A machine-rendered reading of the paper's core claim, the machinery that carries it, and where it could break.
Core claim
Chorus shows that autonomous LLM agents, each carrying a stable persona and an accumulating memory of prior turns, can produce coherent, realistic deliberation threads when their participation times are drawn from a Poisson process. When deployed on an interactive platform and scored by domain experts, the output scores high on content realism, discussion coherence, and analytical utility, establishing the framework as a practical source of large-scale deliberation data.
What carries the argument
The Chorus agentic framework, which coordinates LLM actors through behaviorally consistent personas, discussion memory, structured tool access, and a Poisson-process model for turn timing.
If this is right
- Researchers gain an on-demand supply of deliberation data without facing platform access restrictions or privacy barriers.
- The same setup can be adapted to new topics simply by changing the personas and external tools available to the agents.

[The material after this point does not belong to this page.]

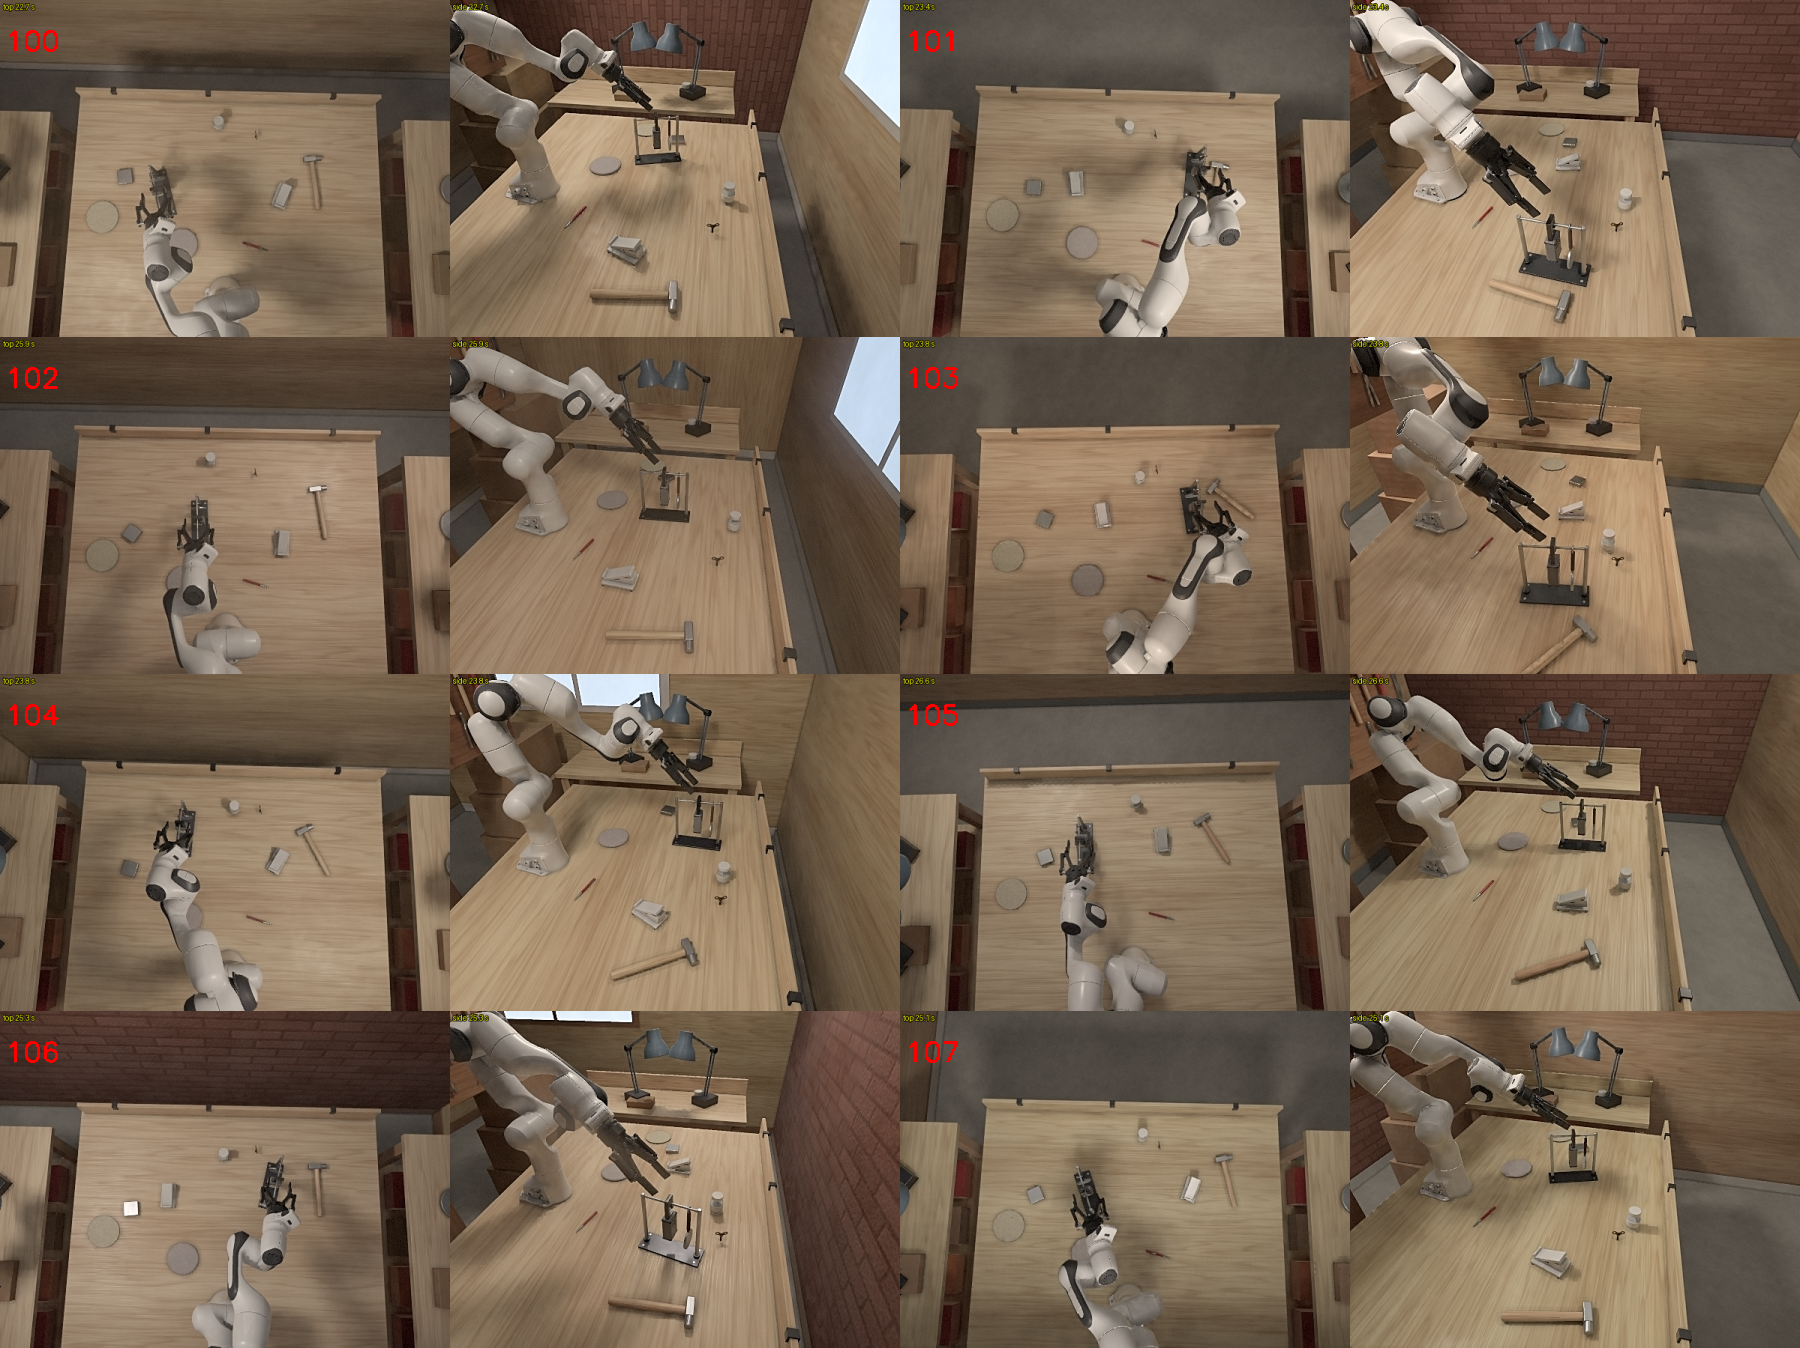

- Generated threads can serve as training or test material for models that detect polarization, misinformation, or constructive discourse.
- Platform operators can use the framework to simulate discussion dynamics before deploying new moderation rules.
Where Pith is reading between the lines
- Synthetic deliberation data could let researchers run controlled experiments on how different platform designs affect conversation quality.
- If the generated data proves statistically similar to real data on measurable features such as reply depth or sentiment trajectories, it could reduce reliance on scraped social-media corpora.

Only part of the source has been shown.